You may have seen the original version of this image at some point over the past few years. Now it's been updated for our upcoming era of microtransactions, as seen in games like Ryse, Forza 5, Crimson Dragon, NBA 2k14, Killer Instinct and Dead Rising 3. Welcome to the future.

(via @toythatkills)


Comments

    This is why i don't buy games that have dlc on release or planned dlc, i always wait till they release a complete edition then grab it.

      This. I really wanted Arkham Origins, then they said 5 DLC packs wer on the way...Think I'll wait

      if you're going to buy an xbox one then you probably won't be buying any games for it... all the games have micro transactions as far as i can tell... i just ignore it cause i don't feel making a stand and not buying a game i want is the solution... not buying any of the bullshit microtransaction IS taking a stand however

        I like that you understand trying to make a stand by not buying the main game is futile, and if any gamers out there are trying that, they should stop, as the developers/publishers of the games will NOT be able to see the connection. This would actually suggest to the developer that the base/original game is the problem, and not the microtransactions - It's only when people get the main game but don't spend on the microtransactions that it is clear to the developer where the customer is drawing the line.

      They still haven't released a "Complete Edition" of any of the Mass Effect games.

      Why did they release a Trilogy with all the games but not include any dlc... There is no reason to buy the trilogy over the separate games :(

      I have all the games but I don't want to go and buy all the dlc separately, especially when they don't even make it easy.

      Dammit EA!

        What, i ended up getting that collection on PS3 (i haven't played it yet) i though it was complete.

        Damn it!

        Curse you EA. *Shakes fist towards the sky*

        Ill have to be more careful when dealing with EA in future.

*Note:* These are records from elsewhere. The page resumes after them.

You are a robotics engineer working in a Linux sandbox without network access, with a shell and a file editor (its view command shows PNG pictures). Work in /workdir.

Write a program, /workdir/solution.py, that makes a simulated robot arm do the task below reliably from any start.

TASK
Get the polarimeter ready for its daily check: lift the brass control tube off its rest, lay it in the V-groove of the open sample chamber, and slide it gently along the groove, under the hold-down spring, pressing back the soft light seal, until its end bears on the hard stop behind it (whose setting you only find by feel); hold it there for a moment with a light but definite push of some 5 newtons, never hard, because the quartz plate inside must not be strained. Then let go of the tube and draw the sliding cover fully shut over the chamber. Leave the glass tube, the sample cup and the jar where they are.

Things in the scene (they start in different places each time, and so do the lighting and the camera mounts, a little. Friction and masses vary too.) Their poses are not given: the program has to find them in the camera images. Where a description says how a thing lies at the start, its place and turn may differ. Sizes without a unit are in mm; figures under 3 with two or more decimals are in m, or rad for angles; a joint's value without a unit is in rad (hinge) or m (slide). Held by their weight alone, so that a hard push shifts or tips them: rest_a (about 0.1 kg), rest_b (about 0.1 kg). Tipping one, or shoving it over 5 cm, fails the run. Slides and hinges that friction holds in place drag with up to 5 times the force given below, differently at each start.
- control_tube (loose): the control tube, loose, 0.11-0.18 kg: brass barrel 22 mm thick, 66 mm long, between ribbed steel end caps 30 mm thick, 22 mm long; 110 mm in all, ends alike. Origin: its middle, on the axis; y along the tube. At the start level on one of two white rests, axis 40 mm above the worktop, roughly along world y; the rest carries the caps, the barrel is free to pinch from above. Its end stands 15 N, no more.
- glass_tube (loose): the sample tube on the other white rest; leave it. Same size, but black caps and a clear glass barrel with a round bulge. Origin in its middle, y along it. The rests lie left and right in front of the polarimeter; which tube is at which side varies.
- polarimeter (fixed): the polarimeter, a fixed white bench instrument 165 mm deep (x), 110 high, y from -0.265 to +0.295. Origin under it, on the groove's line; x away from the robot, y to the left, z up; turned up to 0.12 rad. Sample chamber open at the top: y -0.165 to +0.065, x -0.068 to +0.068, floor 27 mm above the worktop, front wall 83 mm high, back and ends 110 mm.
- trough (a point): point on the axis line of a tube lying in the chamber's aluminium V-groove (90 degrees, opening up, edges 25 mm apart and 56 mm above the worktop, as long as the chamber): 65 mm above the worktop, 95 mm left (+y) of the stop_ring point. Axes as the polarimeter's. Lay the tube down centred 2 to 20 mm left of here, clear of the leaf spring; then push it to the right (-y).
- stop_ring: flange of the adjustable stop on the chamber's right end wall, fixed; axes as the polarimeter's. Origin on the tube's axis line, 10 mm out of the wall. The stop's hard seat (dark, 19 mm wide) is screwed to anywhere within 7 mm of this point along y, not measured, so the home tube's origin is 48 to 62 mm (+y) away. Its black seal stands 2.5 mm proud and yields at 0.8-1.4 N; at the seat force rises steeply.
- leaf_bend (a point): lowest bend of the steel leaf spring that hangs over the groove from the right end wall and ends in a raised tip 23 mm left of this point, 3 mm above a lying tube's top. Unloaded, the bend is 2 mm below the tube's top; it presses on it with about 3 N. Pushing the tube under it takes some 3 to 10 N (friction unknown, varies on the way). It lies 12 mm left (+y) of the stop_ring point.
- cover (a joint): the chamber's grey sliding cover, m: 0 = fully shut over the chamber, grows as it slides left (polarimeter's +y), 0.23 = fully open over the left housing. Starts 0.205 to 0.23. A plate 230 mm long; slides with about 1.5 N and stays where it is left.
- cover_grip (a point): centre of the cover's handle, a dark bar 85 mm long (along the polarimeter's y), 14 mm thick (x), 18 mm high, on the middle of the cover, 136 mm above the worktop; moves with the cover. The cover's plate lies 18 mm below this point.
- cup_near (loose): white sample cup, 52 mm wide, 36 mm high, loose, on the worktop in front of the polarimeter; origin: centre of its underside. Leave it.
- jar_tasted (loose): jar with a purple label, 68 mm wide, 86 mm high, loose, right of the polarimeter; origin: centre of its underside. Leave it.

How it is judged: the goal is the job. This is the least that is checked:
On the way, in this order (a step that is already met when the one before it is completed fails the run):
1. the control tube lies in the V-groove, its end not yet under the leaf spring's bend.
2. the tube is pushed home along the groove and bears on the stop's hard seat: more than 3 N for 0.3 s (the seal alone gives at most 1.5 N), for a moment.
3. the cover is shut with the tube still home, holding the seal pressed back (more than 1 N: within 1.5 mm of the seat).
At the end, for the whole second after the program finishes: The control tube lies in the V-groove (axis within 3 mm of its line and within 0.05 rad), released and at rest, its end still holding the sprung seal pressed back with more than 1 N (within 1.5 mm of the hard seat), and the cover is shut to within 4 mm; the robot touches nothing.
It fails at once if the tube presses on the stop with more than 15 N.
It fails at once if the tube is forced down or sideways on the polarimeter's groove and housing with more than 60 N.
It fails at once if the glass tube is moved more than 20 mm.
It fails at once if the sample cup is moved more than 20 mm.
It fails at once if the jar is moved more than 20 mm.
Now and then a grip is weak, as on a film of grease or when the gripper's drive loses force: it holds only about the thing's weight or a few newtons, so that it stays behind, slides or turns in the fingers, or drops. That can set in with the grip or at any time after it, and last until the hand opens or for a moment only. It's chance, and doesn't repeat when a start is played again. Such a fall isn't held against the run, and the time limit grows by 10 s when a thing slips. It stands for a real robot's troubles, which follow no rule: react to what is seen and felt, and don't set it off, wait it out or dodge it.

          I did a bit more reading and it seems that PS3 is the best off. You get more DLC than both the PC and X360 but I'm pretty sure you still don't get it all.

          Google search "Mass Effect Trilogy DLC Chart" and look for an IGN link. I can't access it at work so I can't give you anymore detail but it really is stupid that they go and make a collection and then not include all the content.

          I'm hoping sometime down the track they bring out a trilogy again with all the dlc, I don't think it will happen but it would make life soo much easier.

    The very first game that make me feel the effect of this is the second Assassin's Creed...
    I mean, chapter 12 and 13 missing and ask me for another 10 or so bucks? That was outrages.

    But I didn't realize back then that this would have became a trend...

    I hate it that its come to this now. Basically accept that Games have gone up in price.

      Or just pretend they come out a year later than they do and buy the gold edition for $20 with all DLC etc thrown in. I do this. It's awesome. Saves me money and there are more great games than I could possibly play anyway.

    brilliant metaphor. the damn thought scares me.

    i haven't fallen into the last gen dlc trap just yet, but if this becomes prevalent in the future, i might take to pirating DLCs (after buying the game)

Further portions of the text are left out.